Virginians continue to reach out with specific problems they are having, particularly those trying to access their second EIP. Below, I lay out the three most prevalent issues my staff has identified. To help me respond adequately to my constituents, please review the three issues and answer the following related questions.

  1. Couples that filed a 2019 tax return as married filing jointly are reporting that only one spouse received a second EIP even though they received a joint EIP in the first round. When the spouse not receiving the payment checked the IRS’s Get My Payment App, there was no information. Is the couple’s only recourse to claim a Recovery Rebate Credit (RRC)? Is there a reason why the second EIP was treated differently in this situation? Can the IRS take steps to ensure the same problem does not occur with the third EIP?
  2. A number of my constituents who are Social Security recipients received the first EIP via direct deposit or direct express card but did not receive the second EIP. The IRS has said those constituents can file a tax return and claim a RRC but I am concerned for those Social Security recipients who are non-filers and are less equipped to file a tax return to claim their RRC. I am also concerned that these same constituents will not receive their third EIP. Please explain why the IRS did not send the second (December) round of EIPs automatically to Social Security recipients. Will the IRS commit to sending past due checks to Social Security recipients who should have received them? For the third round of EIPs, can the IRS commit to automatically sending checks to Social Security recipients? If not, why not?
  3. Last year, the IRS created a Non-Filers tool to allow non-filers to gain access to the first round of EIPs to address this problem and make it easier for non-filers to access their EIP. Why did the IRS not reopen the Non-Filers tool to help Americans access their second EIP? Will the IRS commit to reopening the Non-Filers tool for the third round of EIP to ensure non-filers can easily access their third EIP? And will they be allowed to use this tool to claim checks owed to them from the first two rounds?

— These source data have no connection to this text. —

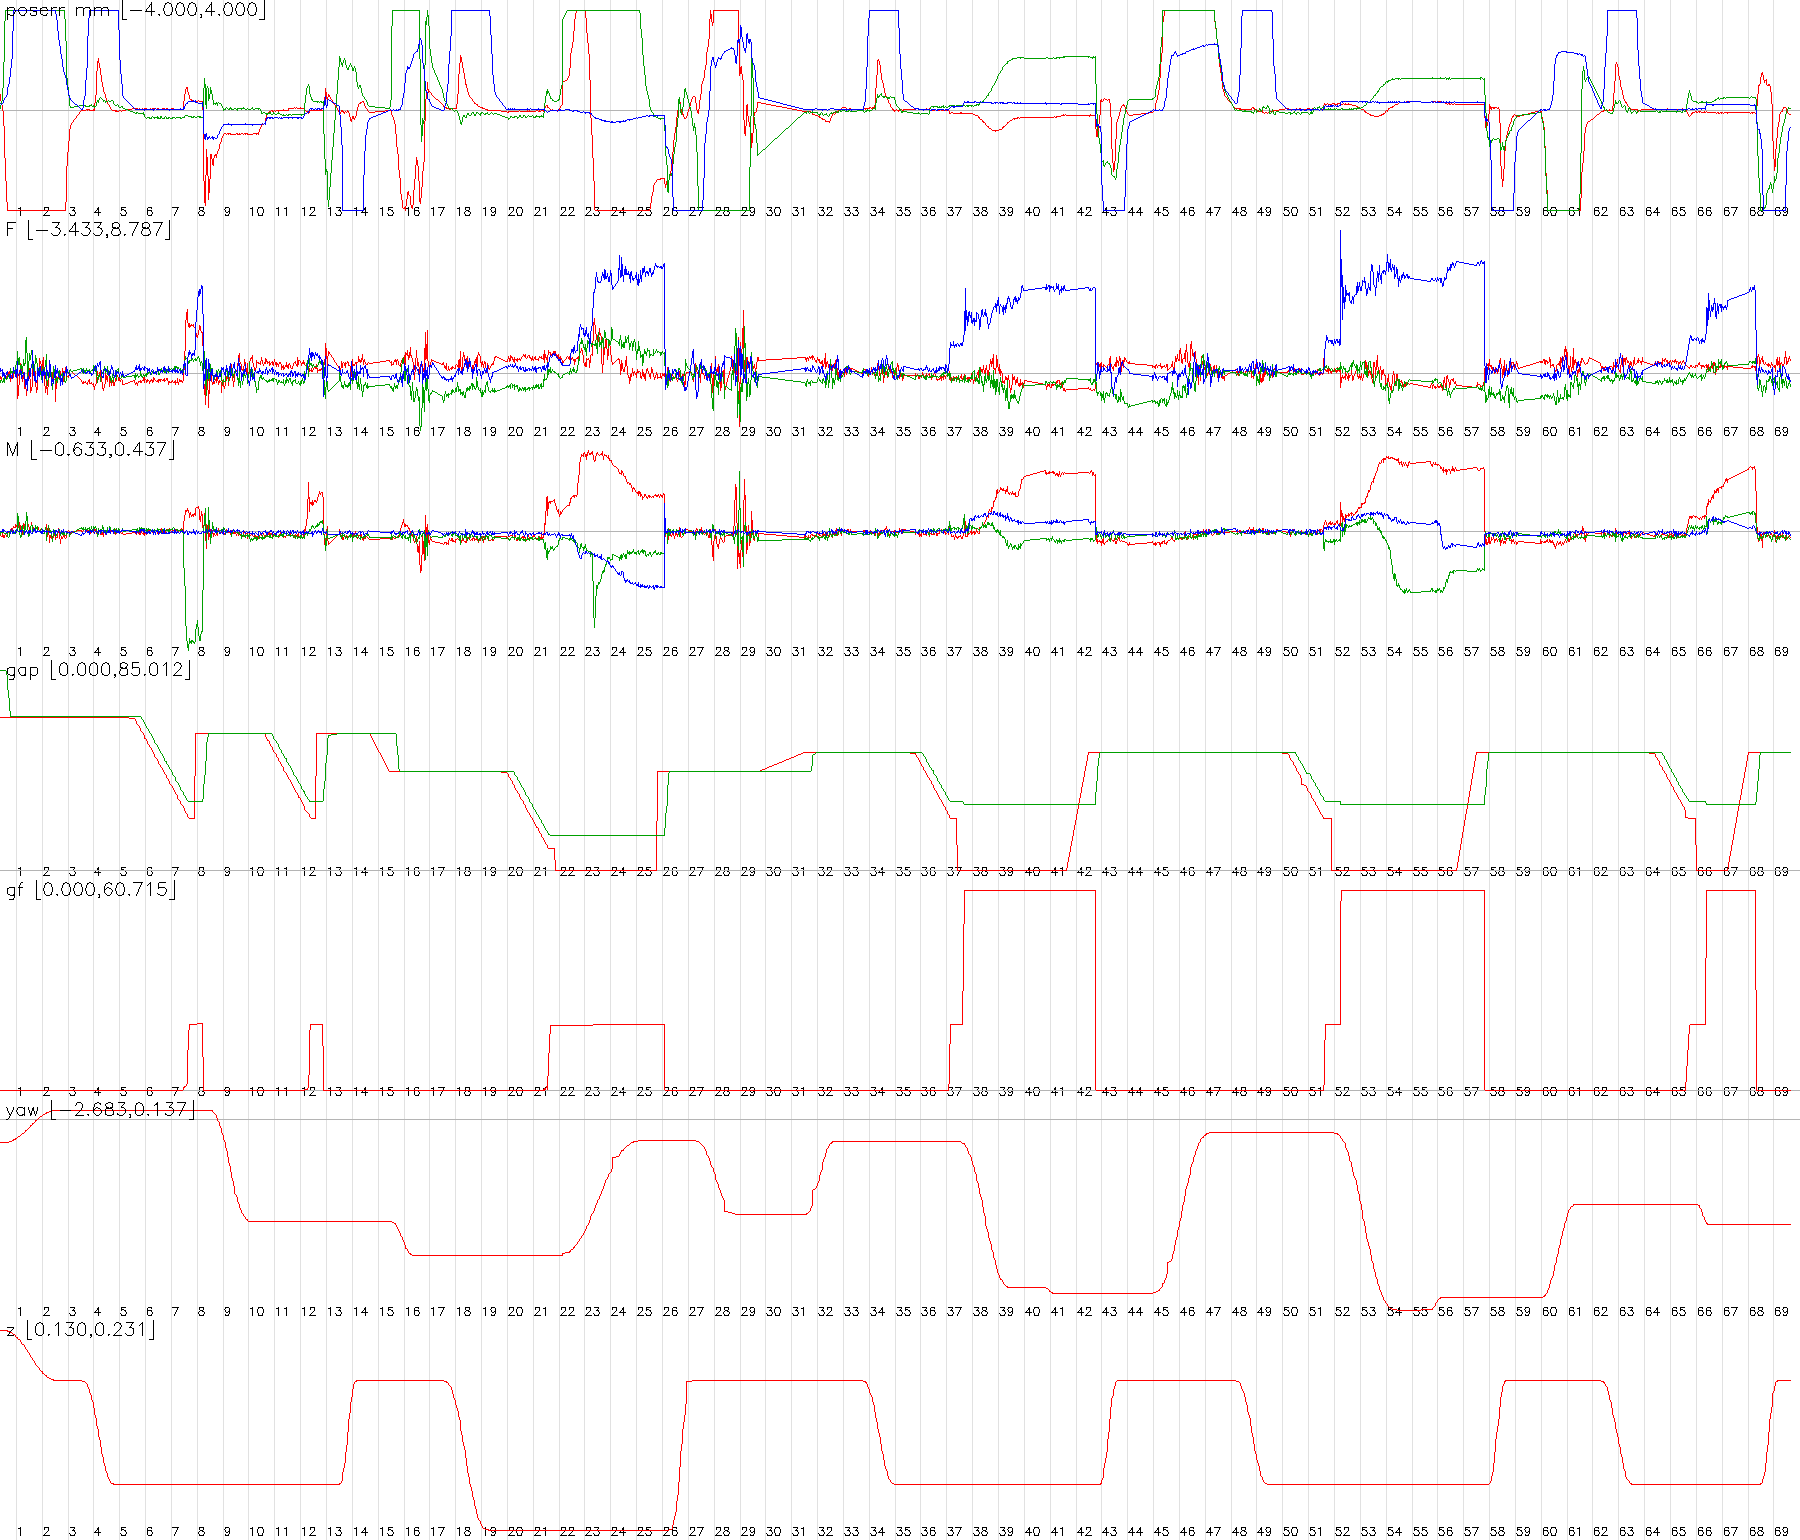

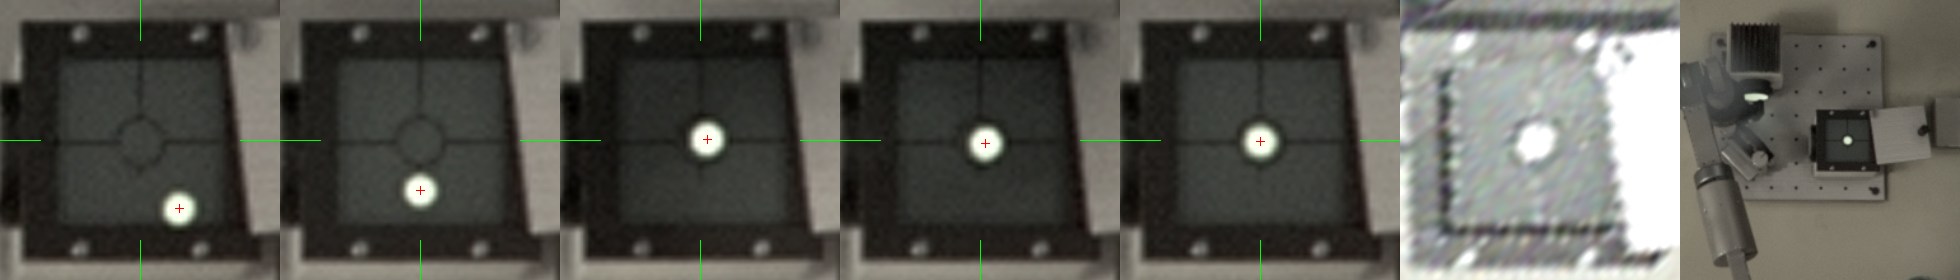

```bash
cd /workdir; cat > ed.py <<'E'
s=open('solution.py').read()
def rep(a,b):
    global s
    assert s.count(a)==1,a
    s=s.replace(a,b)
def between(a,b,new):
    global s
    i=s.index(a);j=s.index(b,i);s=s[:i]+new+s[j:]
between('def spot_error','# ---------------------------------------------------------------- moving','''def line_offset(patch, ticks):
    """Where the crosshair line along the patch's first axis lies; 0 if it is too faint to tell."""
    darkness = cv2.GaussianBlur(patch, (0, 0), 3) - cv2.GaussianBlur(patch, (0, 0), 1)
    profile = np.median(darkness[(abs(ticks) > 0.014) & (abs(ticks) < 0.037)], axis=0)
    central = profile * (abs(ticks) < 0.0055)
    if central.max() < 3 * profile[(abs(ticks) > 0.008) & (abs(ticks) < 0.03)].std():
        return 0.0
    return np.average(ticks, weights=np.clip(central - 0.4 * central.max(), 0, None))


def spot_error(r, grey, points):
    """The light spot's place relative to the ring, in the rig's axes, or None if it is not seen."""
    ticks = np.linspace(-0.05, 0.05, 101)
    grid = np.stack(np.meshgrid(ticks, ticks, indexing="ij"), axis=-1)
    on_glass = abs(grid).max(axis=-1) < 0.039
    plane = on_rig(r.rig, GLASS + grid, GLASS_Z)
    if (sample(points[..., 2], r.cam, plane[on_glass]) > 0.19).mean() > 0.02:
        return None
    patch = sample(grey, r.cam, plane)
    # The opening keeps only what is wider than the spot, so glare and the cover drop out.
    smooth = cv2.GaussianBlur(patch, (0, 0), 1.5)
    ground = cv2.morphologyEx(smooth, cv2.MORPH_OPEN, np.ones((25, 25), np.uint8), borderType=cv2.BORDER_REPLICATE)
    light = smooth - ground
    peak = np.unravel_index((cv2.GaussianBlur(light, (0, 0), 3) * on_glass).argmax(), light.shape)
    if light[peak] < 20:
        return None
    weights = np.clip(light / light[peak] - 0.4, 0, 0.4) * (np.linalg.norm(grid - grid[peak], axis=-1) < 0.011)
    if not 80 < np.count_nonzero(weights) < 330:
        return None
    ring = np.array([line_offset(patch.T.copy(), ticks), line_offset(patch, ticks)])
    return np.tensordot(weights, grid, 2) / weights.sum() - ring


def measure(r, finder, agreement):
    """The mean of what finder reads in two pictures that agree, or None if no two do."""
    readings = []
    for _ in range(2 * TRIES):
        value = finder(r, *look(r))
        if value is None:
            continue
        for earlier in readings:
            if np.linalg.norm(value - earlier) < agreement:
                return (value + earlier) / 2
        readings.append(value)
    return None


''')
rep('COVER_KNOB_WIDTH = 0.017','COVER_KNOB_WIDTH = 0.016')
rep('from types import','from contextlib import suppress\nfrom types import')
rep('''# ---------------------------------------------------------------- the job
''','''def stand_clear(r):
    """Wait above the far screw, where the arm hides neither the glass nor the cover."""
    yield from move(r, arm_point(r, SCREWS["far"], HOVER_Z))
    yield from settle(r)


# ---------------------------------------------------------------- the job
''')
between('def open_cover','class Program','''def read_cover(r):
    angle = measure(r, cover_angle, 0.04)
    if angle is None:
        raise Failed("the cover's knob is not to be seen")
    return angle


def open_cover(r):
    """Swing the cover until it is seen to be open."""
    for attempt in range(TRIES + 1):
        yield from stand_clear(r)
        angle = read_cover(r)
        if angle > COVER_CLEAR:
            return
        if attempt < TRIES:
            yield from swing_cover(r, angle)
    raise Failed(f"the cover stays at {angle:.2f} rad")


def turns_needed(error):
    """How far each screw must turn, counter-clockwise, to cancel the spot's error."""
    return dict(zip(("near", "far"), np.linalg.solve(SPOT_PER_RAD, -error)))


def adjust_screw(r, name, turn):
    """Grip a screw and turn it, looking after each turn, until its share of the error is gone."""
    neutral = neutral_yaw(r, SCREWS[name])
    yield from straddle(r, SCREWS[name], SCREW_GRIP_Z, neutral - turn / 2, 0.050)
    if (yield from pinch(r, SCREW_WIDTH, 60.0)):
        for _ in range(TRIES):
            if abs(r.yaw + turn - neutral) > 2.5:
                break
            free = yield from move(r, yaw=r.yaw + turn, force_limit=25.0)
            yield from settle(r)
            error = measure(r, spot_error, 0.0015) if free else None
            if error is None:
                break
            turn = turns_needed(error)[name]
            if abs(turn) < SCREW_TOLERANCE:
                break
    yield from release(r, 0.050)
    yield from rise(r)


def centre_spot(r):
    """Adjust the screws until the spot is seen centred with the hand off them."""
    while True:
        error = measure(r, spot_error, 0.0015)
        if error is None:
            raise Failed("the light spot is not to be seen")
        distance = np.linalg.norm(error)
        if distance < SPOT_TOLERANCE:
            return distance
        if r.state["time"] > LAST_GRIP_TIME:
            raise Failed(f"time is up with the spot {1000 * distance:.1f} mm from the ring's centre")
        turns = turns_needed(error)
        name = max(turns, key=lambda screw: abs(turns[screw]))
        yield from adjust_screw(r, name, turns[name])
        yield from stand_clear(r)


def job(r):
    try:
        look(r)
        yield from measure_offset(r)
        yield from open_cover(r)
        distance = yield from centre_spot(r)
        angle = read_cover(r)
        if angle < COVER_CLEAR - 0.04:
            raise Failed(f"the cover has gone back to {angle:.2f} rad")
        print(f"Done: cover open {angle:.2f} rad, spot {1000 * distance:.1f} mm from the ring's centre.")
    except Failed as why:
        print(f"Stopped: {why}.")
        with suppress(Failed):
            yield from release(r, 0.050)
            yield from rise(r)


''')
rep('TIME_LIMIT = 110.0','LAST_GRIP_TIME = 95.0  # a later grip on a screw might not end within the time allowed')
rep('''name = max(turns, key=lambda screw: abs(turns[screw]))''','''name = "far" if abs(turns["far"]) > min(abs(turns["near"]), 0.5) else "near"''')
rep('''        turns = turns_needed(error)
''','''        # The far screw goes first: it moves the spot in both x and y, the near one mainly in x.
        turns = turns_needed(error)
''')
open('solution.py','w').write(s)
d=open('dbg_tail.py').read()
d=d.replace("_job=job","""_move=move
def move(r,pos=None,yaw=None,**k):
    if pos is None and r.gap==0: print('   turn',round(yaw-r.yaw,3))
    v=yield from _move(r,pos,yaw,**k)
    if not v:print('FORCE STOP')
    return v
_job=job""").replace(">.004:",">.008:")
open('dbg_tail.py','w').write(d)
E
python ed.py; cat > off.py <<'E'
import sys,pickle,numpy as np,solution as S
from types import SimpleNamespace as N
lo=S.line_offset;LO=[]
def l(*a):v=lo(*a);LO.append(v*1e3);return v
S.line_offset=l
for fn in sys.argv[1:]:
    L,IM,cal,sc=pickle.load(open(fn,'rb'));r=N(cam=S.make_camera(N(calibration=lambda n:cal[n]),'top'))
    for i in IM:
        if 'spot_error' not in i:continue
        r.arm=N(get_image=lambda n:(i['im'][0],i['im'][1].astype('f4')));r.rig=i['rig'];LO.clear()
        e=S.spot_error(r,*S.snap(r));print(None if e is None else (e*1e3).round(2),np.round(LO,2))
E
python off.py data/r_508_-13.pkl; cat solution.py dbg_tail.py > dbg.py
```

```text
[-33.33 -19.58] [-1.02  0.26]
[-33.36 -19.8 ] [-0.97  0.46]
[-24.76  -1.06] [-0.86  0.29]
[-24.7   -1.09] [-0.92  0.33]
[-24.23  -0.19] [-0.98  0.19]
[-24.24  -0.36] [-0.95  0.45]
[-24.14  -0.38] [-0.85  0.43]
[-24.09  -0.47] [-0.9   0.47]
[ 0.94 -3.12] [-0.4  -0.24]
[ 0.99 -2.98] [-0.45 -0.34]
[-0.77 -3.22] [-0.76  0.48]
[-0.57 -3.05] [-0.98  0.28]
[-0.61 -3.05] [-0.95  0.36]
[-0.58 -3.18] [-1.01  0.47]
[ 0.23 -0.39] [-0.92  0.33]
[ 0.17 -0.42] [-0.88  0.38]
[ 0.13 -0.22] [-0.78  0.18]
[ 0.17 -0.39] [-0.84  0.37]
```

A number of constituents reported that the IRS’s Get May Payment application showed that they would either receive their payment via direct deposit or check but they never received it. Although the payment was issued to them and they qualified based on their 2019 tax return, the RRC is based on their 2020 tax filing. In some situations this has eliminated constituents’ eligibility for the second EIP. Will the IRS offer any flexibility or recourse for constituents in these circumstances?

I know the IRS is working diligently to serve the American people, and I welcome our continued collaboration to help Americans across the country. Thank you for your attention to this important issue.